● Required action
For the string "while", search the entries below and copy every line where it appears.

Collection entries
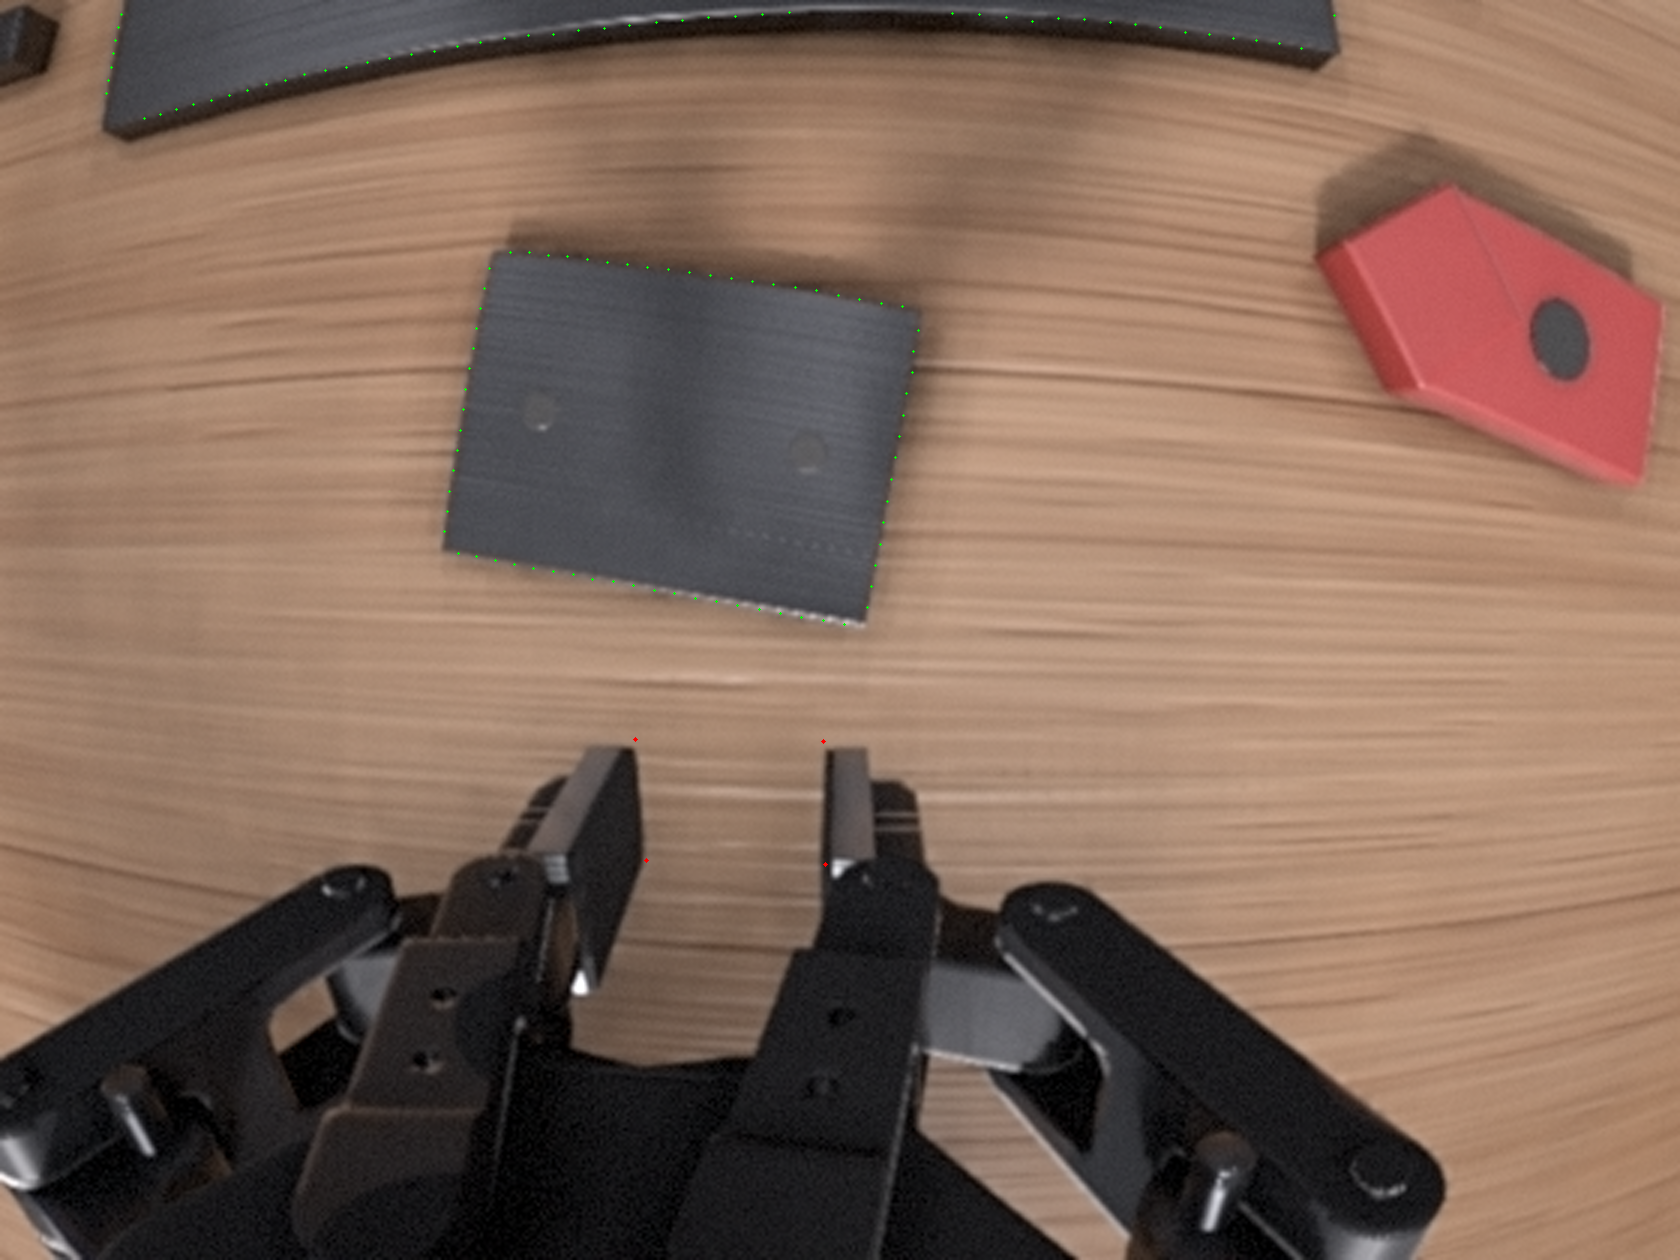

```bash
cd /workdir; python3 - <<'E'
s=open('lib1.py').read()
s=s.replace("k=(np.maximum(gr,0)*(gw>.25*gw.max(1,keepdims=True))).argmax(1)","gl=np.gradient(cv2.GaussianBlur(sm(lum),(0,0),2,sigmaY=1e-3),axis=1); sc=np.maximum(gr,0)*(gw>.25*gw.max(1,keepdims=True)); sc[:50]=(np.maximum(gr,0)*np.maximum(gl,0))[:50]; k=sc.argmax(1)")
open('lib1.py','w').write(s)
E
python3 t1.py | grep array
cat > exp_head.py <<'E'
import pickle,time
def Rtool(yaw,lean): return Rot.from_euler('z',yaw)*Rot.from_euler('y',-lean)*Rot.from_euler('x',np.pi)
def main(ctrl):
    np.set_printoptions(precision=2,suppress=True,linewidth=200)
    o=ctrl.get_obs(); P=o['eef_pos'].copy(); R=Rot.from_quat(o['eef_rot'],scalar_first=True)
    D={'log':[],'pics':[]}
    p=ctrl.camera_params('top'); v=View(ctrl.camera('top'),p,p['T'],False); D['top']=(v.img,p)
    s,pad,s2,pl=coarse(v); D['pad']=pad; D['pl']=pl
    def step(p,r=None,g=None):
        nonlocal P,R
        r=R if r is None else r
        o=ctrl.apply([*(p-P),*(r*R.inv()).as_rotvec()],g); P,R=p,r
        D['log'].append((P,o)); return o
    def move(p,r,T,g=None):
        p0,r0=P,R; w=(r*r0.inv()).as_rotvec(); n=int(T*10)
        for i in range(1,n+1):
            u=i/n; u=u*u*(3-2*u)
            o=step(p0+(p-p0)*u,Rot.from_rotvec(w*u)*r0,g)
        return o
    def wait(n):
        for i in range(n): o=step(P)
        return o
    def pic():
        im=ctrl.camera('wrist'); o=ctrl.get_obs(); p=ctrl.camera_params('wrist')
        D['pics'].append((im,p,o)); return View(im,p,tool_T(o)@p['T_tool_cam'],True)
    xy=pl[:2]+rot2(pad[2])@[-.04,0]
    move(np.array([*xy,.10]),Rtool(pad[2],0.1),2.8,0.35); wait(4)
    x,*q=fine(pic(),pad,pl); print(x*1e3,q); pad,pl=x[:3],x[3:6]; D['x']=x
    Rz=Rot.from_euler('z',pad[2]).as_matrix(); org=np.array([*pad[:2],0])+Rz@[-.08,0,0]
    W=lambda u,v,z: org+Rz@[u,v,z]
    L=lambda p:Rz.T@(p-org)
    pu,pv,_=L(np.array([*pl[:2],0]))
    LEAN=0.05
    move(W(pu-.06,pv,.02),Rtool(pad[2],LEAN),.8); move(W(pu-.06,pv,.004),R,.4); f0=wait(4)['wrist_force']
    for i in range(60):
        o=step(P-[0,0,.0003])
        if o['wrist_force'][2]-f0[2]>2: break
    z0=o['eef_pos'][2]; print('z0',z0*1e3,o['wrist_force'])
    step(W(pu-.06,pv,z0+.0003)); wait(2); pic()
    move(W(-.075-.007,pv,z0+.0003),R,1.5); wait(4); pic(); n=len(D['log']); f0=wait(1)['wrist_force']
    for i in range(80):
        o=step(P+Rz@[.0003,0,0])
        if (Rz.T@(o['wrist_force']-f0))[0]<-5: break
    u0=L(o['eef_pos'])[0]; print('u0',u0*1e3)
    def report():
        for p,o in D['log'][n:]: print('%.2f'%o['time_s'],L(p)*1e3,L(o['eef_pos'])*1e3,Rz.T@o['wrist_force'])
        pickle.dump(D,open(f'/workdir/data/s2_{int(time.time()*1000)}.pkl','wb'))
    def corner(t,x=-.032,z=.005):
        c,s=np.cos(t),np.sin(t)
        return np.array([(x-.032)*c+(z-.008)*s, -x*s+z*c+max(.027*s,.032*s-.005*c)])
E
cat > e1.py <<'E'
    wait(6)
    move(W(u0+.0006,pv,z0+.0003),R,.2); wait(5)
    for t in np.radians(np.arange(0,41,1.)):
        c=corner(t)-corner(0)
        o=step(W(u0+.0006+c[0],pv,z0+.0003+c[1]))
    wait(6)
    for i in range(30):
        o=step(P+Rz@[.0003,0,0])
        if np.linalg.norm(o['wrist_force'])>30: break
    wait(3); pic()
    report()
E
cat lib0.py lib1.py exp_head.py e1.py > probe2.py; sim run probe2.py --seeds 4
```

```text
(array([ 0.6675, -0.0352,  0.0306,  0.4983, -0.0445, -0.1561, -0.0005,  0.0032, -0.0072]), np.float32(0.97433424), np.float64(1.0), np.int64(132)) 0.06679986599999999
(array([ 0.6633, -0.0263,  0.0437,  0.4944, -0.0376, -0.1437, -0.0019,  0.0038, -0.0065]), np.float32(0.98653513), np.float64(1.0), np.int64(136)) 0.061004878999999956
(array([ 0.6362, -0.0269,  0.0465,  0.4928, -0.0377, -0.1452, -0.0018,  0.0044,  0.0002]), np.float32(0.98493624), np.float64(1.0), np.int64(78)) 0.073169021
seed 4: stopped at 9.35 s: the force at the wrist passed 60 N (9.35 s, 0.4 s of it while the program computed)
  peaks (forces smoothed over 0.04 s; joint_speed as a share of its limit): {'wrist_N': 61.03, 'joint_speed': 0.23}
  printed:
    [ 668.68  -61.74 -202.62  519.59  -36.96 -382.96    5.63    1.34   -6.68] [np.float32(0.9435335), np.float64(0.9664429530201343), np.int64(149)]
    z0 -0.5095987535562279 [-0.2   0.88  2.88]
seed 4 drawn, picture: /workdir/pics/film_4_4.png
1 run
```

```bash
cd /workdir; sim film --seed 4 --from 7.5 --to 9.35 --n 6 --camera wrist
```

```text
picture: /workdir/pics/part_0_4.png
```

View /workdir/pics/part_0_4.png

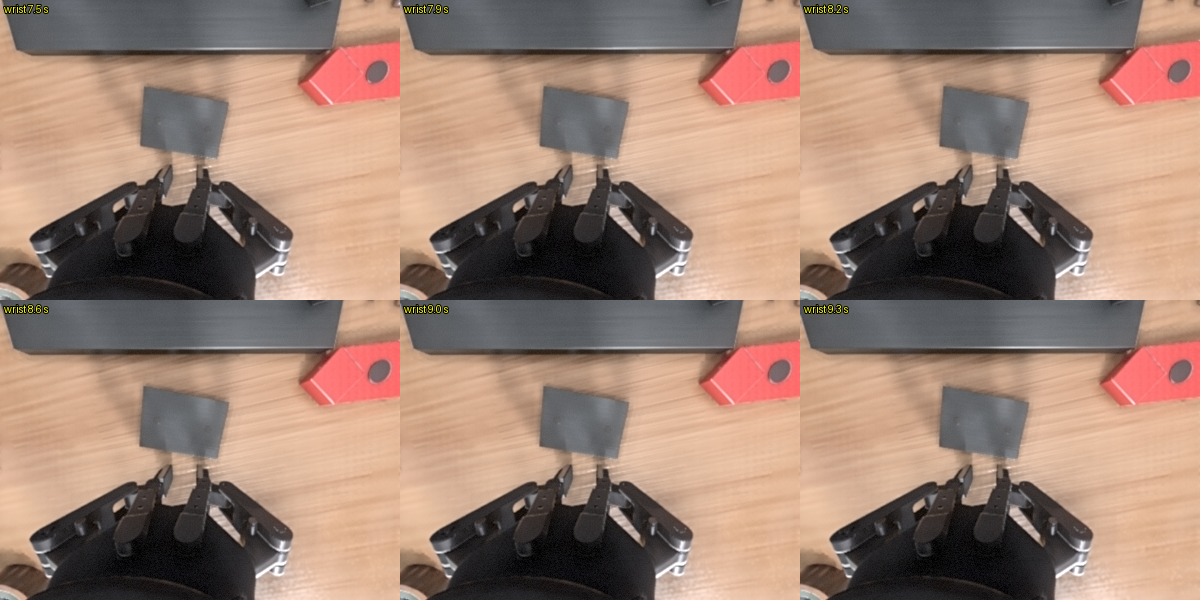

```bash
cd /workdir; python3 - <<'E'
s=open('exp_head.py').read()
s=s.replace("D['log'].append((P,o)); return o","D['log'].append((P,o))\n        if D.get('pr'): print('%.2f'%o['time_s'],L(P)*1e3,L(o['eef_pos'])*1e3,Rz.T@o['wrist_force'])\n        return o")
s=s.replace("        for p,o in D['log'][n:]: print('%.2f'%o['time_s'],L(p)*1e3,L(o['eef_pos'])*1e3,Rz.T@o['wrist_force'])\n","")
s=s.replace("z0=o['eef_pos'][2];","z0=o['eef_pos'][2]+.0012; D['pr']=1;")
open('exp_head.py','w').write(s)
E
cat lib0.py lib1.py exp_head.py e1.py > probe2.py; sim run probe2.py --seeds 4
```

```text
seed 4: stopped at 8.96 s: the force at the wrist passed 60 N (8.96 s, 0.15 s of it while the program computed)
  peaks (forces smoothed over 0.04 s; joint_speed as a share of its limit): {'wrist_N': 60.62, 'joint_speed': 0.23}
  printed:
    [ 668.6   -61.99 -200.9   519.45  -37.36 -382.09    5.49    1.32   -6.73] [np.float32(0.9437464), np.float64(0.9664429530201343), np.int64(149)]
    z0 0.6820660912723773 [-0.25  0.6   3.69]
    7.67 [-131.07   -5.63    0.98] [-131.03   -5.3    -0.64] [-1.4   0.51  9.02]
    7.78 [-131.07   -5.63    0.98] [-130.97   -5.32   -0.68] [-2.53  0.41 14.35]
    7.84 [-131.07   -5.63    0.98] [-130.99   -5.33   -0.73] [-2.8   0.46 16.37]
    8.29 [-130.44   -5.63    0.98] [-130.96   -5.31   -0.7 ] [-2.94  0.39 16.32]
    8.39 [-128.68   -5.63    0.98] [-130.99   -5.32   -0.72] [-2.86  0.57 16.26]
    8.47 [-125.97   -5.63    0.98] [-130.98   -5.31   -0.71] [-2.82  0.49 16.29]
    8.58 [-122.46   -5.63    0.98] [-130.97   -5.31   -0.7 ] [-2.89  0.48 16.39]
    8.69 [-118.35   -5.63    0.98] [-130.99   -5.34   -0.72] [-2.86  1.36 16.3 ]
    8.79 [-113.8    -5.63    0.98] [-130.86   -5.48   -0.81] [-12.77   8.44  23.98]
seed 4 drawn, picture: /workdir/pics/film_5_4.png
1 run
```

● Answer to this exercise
seed 4: stopped at 9.35 s: the force at the wrist passed 60 N (9.35 s, 0.4 s of it while the program computed)
seed 4: stopped at 8.96 s: the force at the wrist passed 60 N (8.96 s, 0.15 s of it while the program computed)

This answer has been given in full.